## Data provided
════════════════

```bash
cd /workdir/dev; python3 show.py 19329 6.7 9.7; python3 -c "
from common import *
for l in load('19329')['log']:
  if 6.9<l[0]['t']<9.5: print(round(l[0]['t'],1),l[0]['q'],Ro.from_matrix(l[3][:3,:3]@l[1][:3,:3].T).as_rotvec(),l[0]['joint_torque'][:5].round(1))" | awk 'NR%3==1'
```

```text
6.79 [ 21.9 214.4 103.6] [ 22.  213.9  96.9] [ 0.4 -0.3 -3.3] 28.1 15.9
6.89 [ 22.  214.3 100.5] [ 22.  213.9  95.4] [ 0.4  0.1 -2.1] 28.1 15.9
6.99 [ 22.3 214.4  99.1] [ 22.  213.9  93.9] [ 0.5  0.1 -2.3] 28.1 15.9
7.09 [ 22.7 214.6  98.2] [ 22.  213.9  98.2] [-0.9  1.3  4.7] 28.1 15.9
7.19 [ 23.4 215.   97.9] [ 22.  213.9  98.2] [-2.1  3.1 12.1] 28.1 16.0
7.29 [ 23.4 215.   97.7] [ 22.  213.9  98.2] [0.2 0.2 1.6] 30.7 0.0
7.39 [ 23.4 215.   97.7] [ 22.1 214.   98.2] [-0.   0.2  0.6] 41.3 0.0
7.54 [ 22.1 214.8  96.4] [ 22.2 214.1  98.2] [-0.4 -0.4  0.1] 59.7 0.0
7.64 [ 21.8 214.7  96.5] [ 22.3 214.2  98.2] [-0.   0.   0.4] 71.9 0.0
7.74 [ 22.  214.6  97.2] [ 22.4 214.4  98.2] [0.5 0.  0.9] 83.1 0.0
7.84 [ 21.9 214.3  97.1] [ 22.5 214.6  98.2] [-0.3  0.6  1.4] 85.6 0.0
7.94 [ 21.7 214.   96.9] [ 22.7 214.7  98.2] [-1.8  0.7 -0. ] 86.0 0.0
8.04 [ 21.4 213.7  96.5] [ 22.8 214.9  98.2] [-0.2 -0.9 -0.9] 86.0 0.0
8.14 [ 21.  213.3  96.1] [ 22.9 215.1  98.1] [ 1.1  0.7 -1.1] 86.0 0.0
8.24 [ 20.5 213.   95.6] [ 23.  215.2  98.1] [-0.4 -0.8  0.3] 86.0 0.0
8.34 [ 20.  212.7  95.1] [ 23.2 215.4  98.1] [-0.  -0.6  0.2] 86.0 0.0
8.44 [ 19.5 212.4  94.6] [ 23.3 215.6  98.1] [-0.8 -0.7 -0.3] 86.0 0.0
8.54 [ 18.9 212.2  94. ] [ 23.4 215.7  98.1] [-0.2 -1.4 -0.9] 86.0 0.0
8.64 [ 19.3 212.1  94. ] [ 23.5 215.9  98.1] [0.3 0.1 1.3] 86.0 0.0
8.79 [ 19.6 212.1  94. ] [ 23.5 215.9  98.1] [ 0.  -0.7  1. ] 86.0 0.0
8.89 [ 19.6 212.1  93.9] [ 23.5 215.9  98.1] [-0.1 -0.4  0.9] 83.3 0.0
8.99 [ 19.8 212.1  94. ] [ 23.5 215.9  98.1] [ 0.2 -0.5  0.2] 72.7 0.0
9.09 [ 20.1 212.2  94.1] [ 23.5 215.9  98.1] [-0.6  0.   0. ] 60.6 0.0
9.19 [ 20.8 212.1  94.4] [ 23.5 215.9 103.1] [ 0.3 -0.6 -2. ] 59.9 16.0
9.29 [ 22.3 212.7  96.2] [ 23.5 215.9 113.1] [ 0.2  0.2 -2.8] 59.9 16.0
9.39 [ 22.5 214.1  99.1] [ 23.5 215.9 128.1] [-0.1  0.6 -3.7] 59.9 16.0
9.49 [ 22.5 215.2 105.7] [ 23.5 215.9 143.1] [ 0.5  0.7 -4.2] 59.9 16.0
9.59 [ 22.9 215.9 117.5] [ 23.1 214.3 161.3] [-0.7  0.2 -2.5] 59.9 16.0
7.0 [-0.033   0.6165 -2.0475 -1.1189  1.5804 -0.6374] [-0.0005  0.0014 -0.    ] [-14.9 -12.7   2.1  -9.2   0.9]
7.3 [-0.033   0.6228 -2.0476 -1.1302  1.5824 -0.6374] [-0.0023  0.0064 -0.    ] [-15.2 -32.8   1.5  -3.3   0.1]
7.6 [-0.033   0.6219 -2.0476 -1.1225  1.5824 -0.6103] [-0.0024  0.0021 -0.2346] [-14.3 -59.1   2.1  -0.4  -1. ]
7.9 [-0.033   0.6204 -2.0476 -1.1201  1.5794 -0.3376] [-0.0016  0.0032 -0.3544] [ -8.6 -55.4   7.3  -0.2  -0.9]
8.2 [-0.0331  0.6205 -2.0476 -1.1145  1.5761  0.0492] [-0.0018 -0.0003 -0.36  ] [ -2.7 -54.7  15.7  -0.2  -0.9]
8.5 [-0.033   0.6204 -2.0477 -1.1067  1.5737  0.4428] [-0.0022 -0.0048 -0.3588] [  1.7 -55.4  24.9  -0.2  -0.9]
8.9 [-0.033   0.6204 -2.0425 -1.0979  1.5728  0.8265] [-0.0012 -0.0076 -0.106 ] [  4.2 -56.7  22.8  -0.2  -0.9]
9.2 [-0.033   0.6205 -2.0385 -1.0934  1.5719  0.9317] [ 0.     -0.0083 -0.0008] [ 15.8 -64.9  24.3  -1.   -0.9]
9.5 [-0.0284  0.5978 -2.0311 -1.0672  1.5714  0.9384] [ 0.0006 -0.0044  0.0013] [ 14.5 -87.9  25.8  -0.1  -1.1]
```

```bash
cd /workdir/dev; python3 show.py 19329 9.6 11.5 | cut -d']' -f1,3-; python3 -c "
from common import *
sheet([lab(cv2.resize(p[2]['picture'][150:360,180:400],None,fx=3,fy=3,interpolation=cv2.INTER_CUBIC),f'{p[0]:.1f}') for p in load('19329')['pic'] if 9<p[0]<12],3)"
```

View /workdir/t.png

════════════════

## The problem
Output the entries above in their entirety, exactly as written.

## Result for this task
```bash
cd /workdir/dev; python3 show.py 19329 6.7 9.7; python3 -c "
from common import *
for l in load('19329')['log']:
  if 6.9<l[0]['t']<9.5: print(round(l[0]['t'],1),l[0]['q'],Ro.from_matrix(l[3][:3,:3]@l[1][:3,:3].T).as_rotvec(),l[0]['joint_torque'][:5].round(1))" | awk 'NR%3==1'
```

```text
6.79 [ 21.9 214.4 103.6] [ 22.  213.9  96.9] [ 0.4 -0.3 -3.3] 28.1 15.9
6.89 [ 22.  214.3 100.5] [ 22.  213.9  95.4] [ 0.4  0.1 -2.1] 28.1 15.9
6.99 [ 22.3 214.4  99.1] [ 22.  213.9  93.9] [ 0.5  0.1 -2.3] 28.1 15.9
7.09 [ 22.7 214.6  98.2] [ 22.  213.9  98.2] [-0.9  1.3  4.7] 28.1 15.9
7.19 [ 23.4 215.   97.9] [ 22.  213.9  98.2] [-2.1  3.1 12.1] 28.1 16.0
7.29 [ 23.4 215.   97.7] [ 22.  213.9  98.2] [0.2 0.2 1.6] 30.7 0.0
7.39 [ 23.4 215.   97.7] [ 22.1 214.   98.2] [-0.   0.2  0.6] 41.3 0.0
7.54 [ 22.1 214.8  96.4] [ 22.2 214.1  98.2] [-0.4 -0.4  0.1] 59.7 0.0
7.64 [ 21.8 214.7  96.5] [ 22.3 214.2  98.2] [-0.   0.   0.4] 71.9 0.0
7.74 [ 22.  214.6  97.2] [ 22.4 214.4  98.2] [0.5 0.  0.9] 83.1 0.0
7.84 [ 21.9 214.3  97.1] [ 22.5 214.6  98.2] [-0.3  0.6  1.4] 85.6 0.0
7.94 [ 21.7 214.   96.9] [ 22.7 214.7  98.2] [-1.8  0.7 -0. ] 86.0 0.0
8.04 [ 21.4 213.7  96.5] [ 22.8 214.9  98.2] [-0.2 -0.9 -0.9] 86.0 0.0
8.14 [ 21.  213.3  96.1] [ 22.9 215.1  98.1] [ 1.1  0.7 -1.1] 86.0 0.0
8.24 [ 20.5 213.   95.6] [ 23.  215.2  98.1] [-0.4 -0.8  0.3] 86.0 0.0
8.34 [ 20.  212.7  95.1] [ 23.2 215.4  98.1] [-0.  -0.6  0.2] 86.0 0.0
8.44 [ 19.5 212.4  94.6] [ 23.3 215.6  98.1] [-0.8 -0.7 -0.3] 86.0 0.0
8.54 [ 18.9 212.2  94. ] [ 23.4 215.7  98.1] [-0.2 -1.4 -0.9] 86.0 0.0
8.64 [ 19.3 212.1  94. ] [ 23.5 215.9  98.1] [0.3 0.1 1.3] 86.0 0.0
8.79 [ 19.6 212.1  94. ] [ 23.5 215.9  98.1] [ 0.  -0.7  1. ] 86.0 0.0
8.89 [ 19.6 212.1  93.9] [ 23.5 215.9  98.1] [-0.1 -0.4  0.9] 83.3 0.0
8.99 [ 19.8 212.1  94. ] [ 23.5 215.9  98.1] [ 0.2 -0.5  0.2] 72.7 0.0
9.09 [ 20.1 212.2  94.1] [ 23.5 215.9  98.1] [-0.6  0.   0. ] 60.6 0.0
9.19 [ 20.8 212.1  94.4] [ 23.5 215.9 103.1] [ 0.3 -0.6 -2. ] 59.9 16.0
9.29 [ 22.3 212.7  96.2] [ 23.5 215.9 113.1] [ 0.2  0.2 -2.8] 59.9 16.0
9.39 [ 22.5 214.1  99.1] [ 23.5 215.9 128.1] [-0.1  0.6 -3.7] 59.9 16.0
9.49 [ 22.5 215.2 105.7] [ 23.5 215.9 143.1] [ 0.5  0.7 -4.2] 59.9 16.0
9.59 [ 22.9 215.9 117.5] [ 23.1 214.3 161.3] [-0.7  0.2 -2.5] 59.9 16.0
7.0 [-0.033   0.6165 -2.0475 -1.1189  1.5804 -0.6374] [-0.0005  0.0014 -0.    ] [-14.9 -12.7   2.1  -9.2   0.9]
7.3 [-0.033   0.6228 -2.0476 -1.1302  1.5824 -0.6374] [-0.0023  0.0064 -0.    ] [-15.2 -32.8   1.5  -3.3   0.1]
7.6 [-0.033   0.6219 -2.0476 -1.1225  1.5824 -0.6103] [-0.0024  0.0021 -0.2346] [-14.3 -59.1   2.1  -0.4  -1. ]
7.9 [-0.033   0.6204 -2.0476 -1.1201  1.5794 -0.3376] [-0.0016  0.0032 -0.3544] [ -8.6 -55.4   7.3  -0.2  -0.9]
8.2 [-0.0331  0.6205 -2.0476 -1.1145  1.5761  0.0492] [-0.0018 -0.0003 -0.36  ] [ -2.7 -54.7  15.7  -0.2  -0.9]
8.5 [-0.033   0.6204 -2.0477 -1.1067  1.5737  0.4428] [-0.0022 -0.0048 -0.3588] [  1.7 -55.4  24.9  -0.2  -0.9]
8.9 [-0.033   0.6204 -2.0425 -1.0979  1.5728  0.8265] [-0.0012 -0.0076 -0.106 ] [  4.2 -56.7  22.8  -0.2  -0.9]
9.2 [-0.033   0.6205 -2.0385 -1.0934  1.5719  0.9317] [ 0.     -0.0083 -0.0008] [ 15.8 -64.9  24.3  -1.   -0.9]
9.5 [-0.0284  0.5978 -2.0311 -1.0672  1.5714  0.9384] [ 0.0006 -0.0044  0.0013] [ 14.5 -87.9  25.8  -0.1  -1.1]
```

```bash
cd /workdir/dev; python3 show.py 19329 9.6 11.5 | cut -d']' -f1,3-; python3 -c "
from common import *
sheet([lab(cv2.resize(p[2]['picture'][150:360,180:400],None,fx=3,fy=3,interpolation=cv2.INTER_CUBIC),f'{p[0]:.1f}') for p in load('19329')['pic'] if 9<p[0]<12],3)"
```

View /workdir/t.png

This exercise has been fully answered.